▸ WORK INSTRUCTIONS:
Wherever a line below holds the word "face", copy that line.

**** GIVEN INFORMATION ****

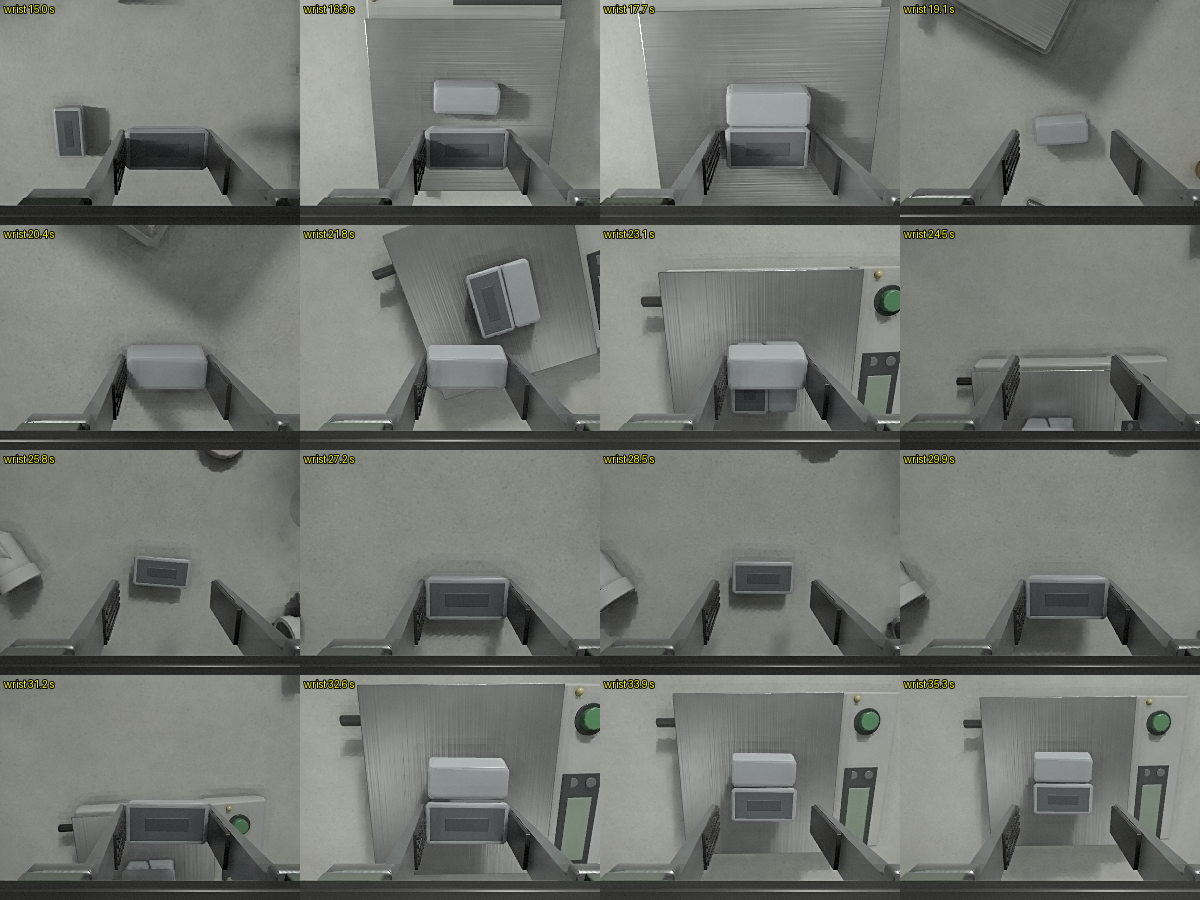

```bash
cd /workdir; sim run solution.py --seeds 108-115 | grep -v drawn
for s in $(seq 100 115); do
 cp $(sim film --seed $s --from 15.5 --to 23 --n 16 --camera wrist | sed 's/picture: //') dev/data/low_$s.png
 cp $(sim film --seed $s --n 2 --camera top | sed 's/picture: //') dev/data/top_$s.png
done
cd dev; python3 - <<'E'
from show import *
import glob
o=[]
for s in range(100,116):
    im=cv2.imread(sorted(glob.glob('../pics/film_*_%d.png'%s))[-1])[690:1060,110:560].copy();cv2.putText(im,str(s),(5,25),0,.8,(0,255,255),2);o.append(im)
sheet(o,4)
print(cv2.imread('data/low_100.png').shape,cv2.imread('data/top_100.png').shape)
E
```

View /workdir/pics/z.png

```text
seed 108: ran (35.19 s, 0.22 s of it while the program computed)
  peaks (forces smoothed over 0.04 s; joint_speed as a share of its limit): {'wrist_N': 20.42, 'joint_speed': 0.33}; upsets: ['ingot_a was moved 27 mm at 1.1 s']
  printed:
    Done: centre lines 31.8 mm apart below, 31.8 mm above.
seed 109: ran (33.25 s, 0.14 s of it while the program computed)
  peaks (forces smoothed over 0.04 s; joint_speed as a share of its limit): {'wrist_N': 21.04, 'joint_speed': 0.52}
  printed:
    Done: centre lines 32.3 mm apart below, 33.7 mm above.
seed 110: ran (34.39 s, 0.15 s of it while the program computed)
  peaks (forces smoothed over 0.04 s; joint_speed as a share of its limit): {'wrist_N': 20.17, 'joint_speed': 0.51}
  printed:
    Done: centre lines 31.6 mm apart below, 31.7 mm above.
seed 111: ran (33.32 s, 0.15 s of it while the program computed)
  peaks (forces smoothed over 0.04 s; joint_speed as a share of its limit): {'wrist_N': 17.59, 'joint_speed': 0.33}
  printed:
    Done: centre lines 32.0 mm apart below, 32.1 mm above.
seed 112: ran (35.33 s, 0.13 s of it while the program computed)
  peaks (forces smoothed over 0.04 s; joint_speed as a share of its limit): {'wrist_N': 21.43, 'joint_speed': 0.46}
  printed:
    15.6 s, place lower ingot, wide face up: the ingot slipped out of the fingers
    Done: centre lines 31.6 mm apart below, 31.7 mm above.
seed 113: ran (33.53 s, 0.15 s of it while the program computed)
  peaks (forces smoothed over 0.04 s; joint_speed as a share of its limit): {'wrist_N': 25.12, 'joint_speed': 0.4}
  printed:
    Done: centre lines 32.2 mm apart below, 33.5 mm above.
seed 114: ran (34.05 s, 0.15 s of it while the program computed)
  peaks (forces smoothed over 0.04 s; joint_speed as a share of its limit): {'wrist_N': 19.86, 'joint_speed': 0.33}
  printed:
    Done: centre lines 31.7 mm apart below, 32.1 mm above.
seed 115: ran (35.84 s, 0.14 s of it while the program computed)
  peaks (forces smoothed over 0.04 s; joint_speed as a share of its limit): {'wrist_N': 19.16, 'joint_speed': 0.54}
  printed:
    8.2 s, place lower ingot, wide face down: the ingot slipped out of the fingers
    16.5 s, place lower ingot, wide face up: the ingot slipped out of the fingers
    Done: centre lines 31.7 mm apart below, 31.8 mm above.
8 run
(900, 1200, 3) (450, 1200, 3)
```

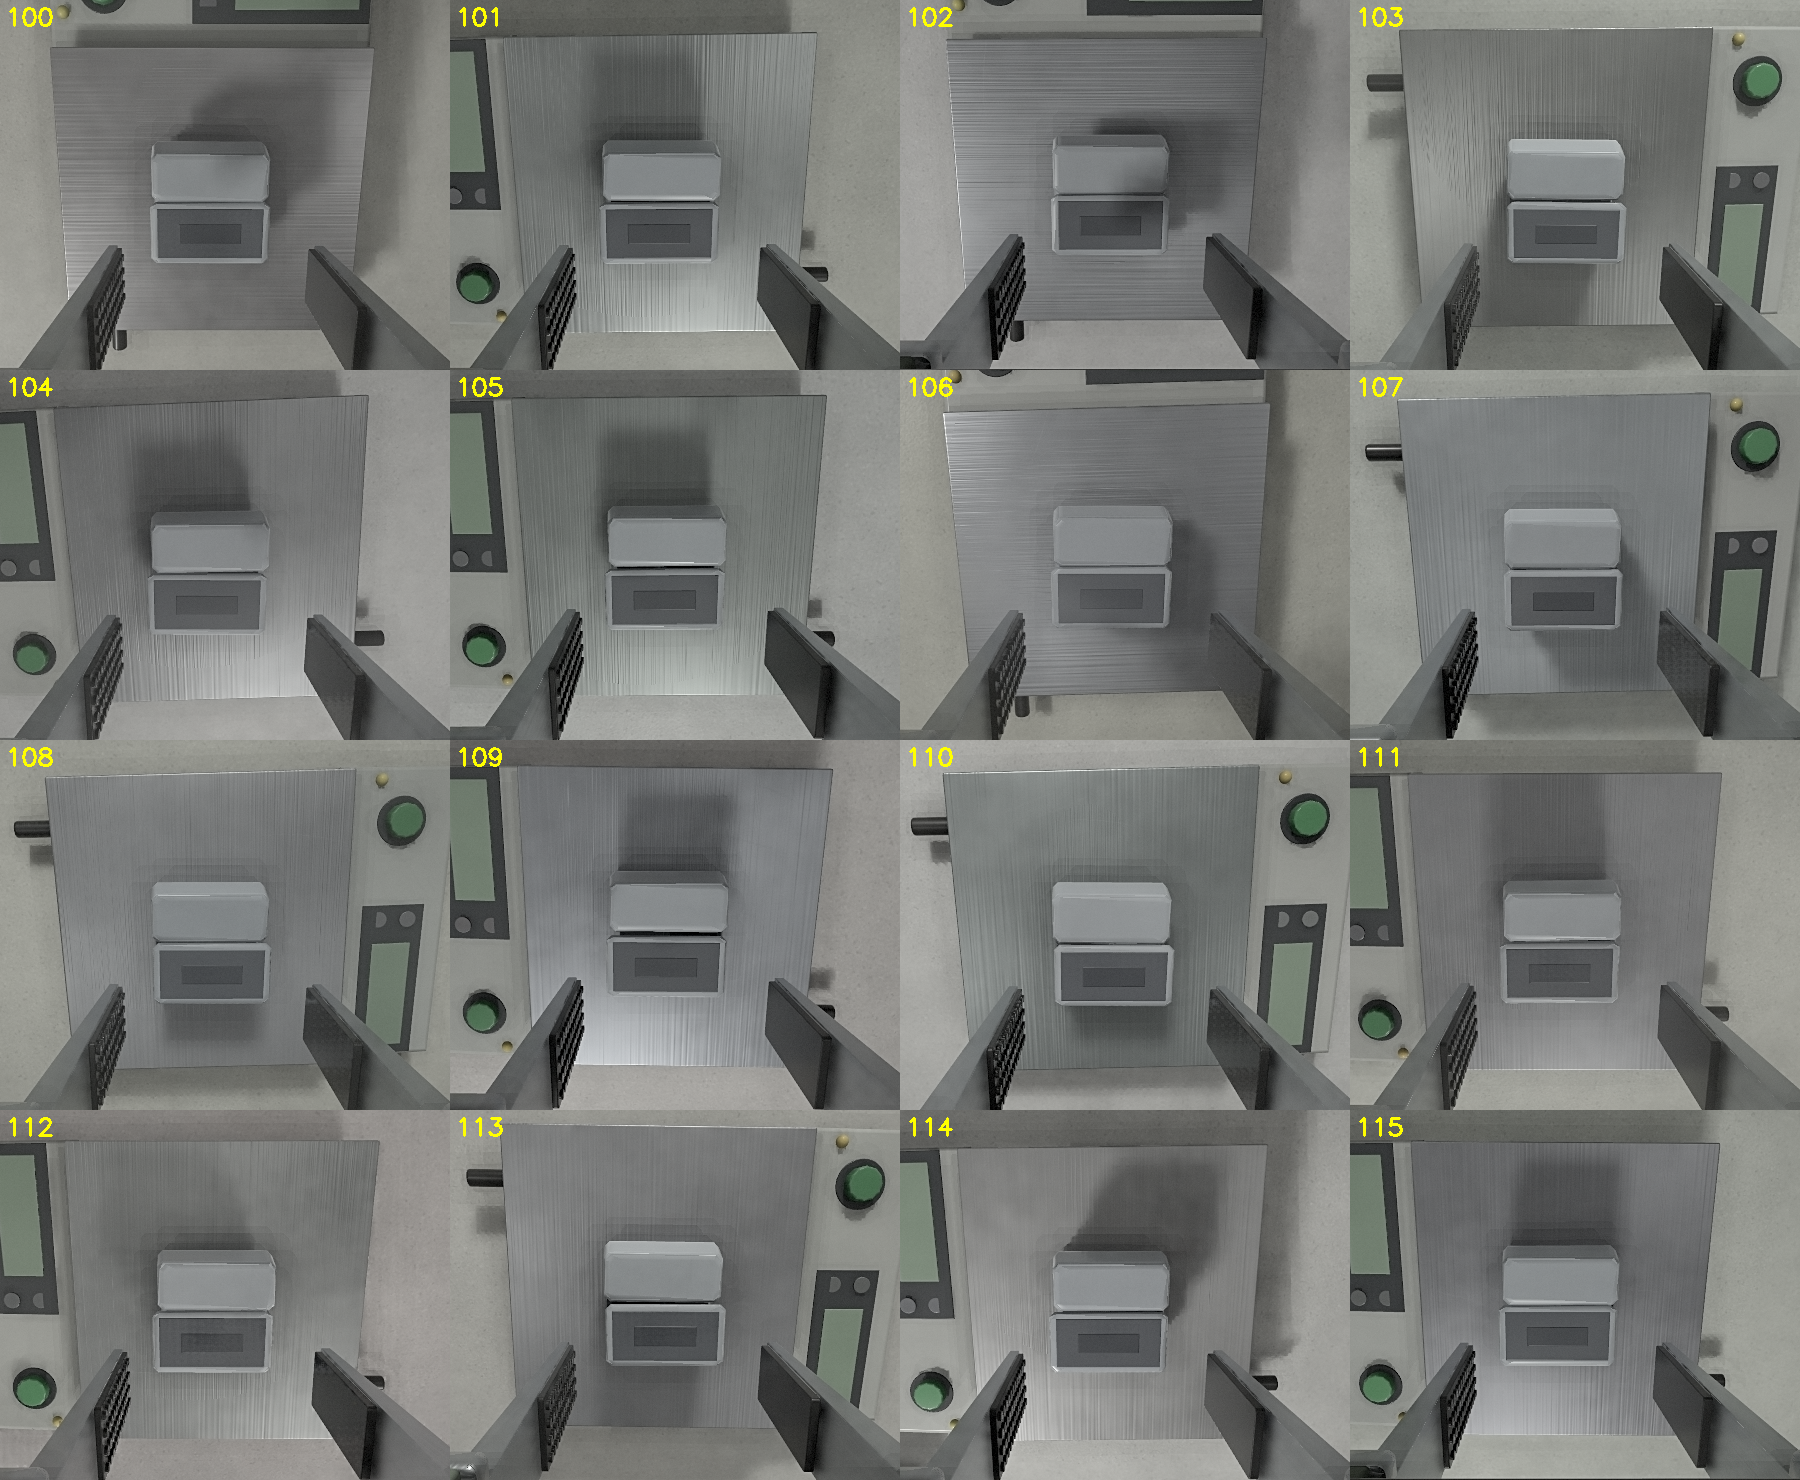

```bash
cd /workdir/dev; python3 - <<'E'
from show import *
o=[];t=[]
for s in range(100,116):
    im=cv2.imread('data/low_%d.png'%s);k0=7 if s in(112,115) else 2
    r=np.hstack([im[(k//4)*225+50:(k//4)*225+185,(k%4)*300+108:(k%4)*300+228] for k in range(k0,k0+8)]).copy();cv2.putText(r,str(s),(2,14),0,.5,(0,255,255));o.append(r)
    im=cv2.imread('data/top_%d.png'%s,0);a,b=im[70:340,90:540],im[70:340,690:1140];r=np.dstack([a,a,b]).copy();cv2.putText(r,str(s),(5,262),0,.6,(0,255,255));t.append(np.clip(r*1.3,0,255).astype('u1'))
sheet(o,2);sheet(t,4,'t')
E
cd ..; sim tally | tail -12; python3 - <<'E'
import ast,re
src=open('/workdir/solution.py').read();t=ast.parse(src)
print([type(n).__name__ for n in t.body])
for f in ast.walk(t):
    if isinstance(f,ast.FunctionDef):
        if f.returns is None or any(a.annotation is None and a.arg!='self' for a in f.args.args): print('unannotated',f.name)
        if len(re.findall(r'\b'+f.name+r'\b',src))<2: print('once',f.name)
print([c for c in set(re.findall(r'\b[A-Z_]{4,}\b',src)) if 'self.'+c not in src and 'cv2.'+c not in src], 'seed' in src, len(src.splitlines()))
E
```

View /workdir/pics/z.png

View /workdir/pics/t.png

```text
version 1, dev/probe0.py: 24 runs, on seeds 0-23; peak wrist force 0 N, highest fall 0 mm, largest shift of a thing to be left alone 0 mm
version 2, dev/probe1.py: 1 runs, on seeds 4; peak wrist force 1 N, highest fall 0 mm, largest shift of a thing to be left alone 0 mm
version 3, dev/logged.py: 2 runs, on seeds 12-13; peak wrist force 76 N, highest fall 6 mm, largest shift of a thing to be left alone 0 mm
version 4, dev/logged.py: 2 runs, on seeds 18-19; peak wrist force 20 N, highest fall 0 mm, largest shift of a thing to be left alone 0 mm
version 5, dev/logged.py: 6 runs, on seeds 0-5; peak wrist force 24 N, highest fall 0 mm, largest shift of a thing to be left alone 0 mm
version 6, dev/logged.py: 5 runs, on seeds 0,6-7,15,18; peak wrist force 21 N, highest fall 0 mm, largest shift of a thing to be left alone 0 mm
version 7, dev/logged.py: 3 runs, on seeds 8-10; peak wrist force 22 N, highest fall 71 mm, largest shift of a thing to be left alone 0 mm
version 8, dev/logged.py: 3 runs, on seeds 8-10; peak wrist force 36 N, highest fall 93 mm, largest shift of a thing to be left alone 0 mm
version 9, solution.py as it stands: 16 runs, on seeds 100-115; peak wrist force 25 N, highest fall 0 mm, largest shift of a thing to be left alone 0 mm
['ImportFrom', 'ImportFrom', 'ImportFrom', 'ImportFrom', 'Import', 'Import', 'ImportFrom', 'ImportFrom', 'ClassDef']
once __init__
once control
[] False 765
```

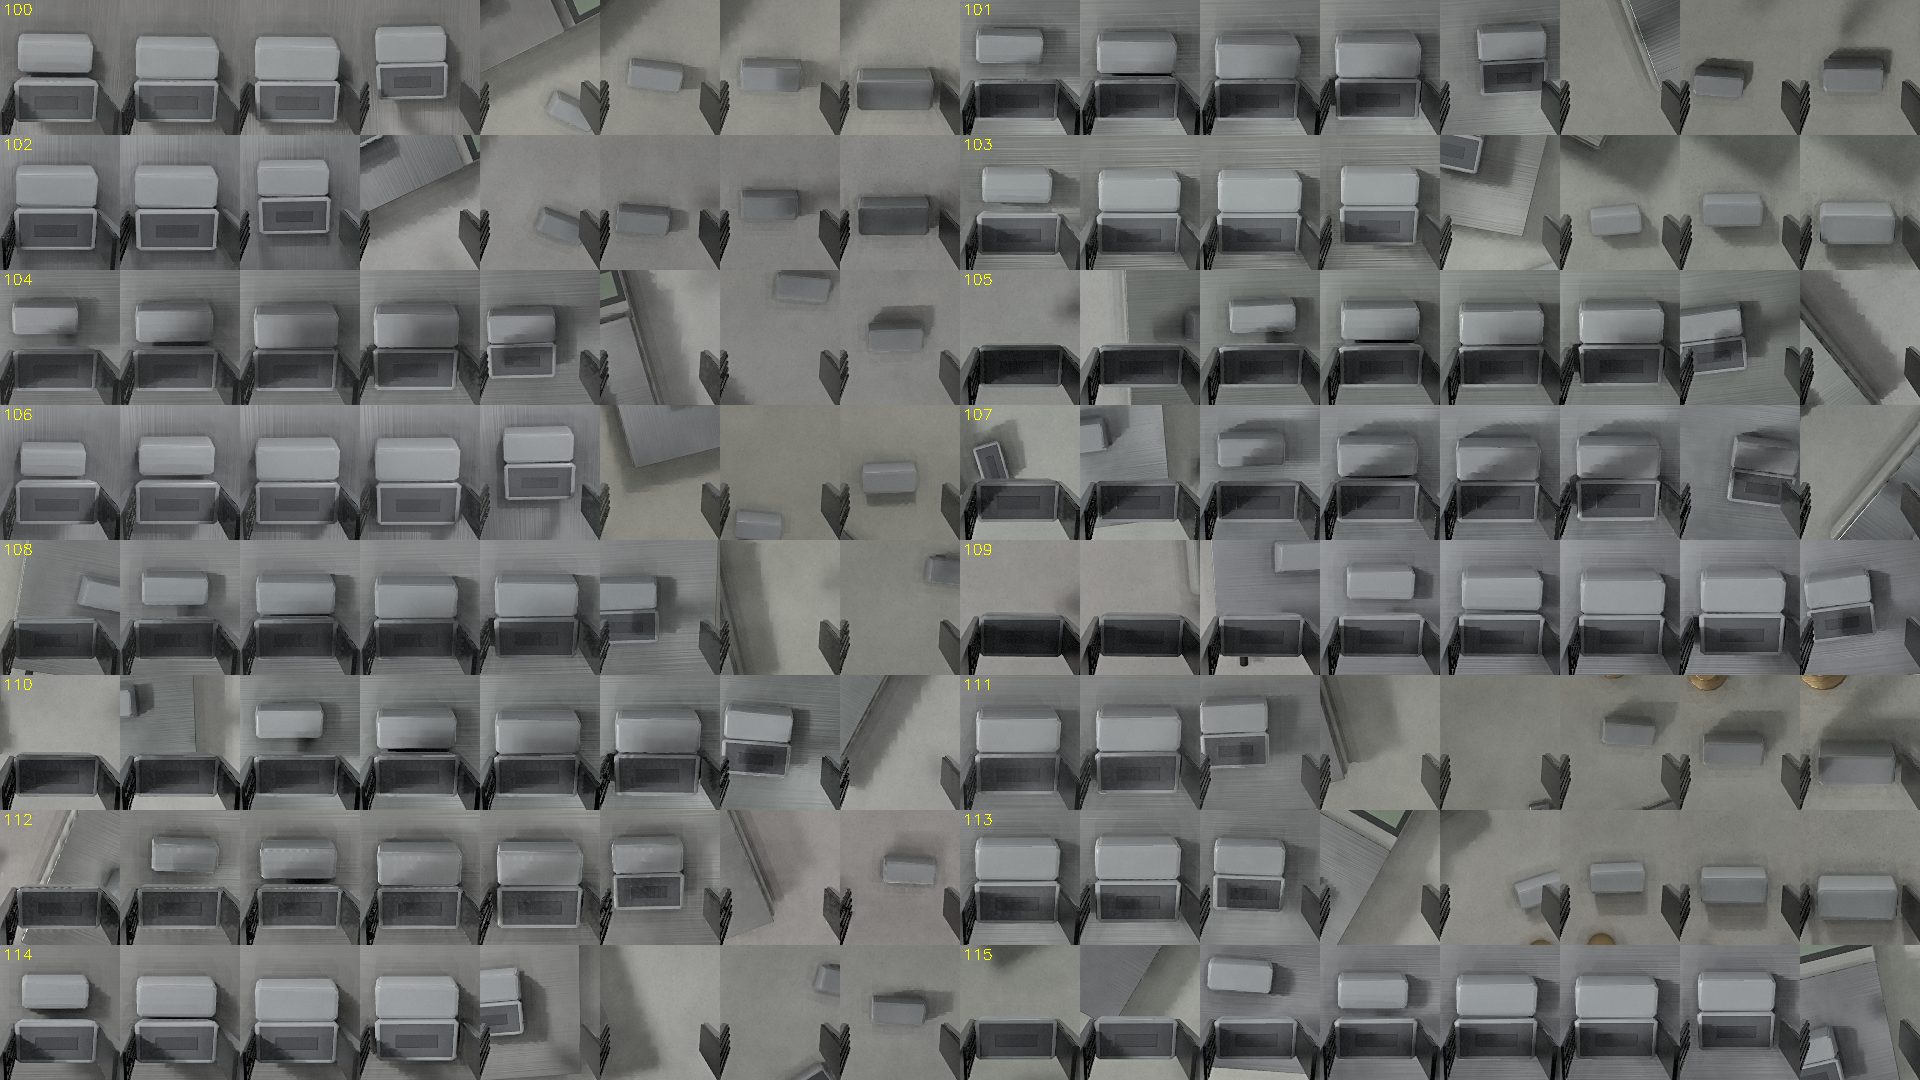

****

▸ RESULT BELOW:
    15.6 s, place lower ingot, wide face up: the ingot slipped out of the fingers
    8.2 s, place lower ingot, wide face down: the ingot slipped out of the fingers
    16.5 s, place lower ingot, wide face up: the ingot slipped out of the fingers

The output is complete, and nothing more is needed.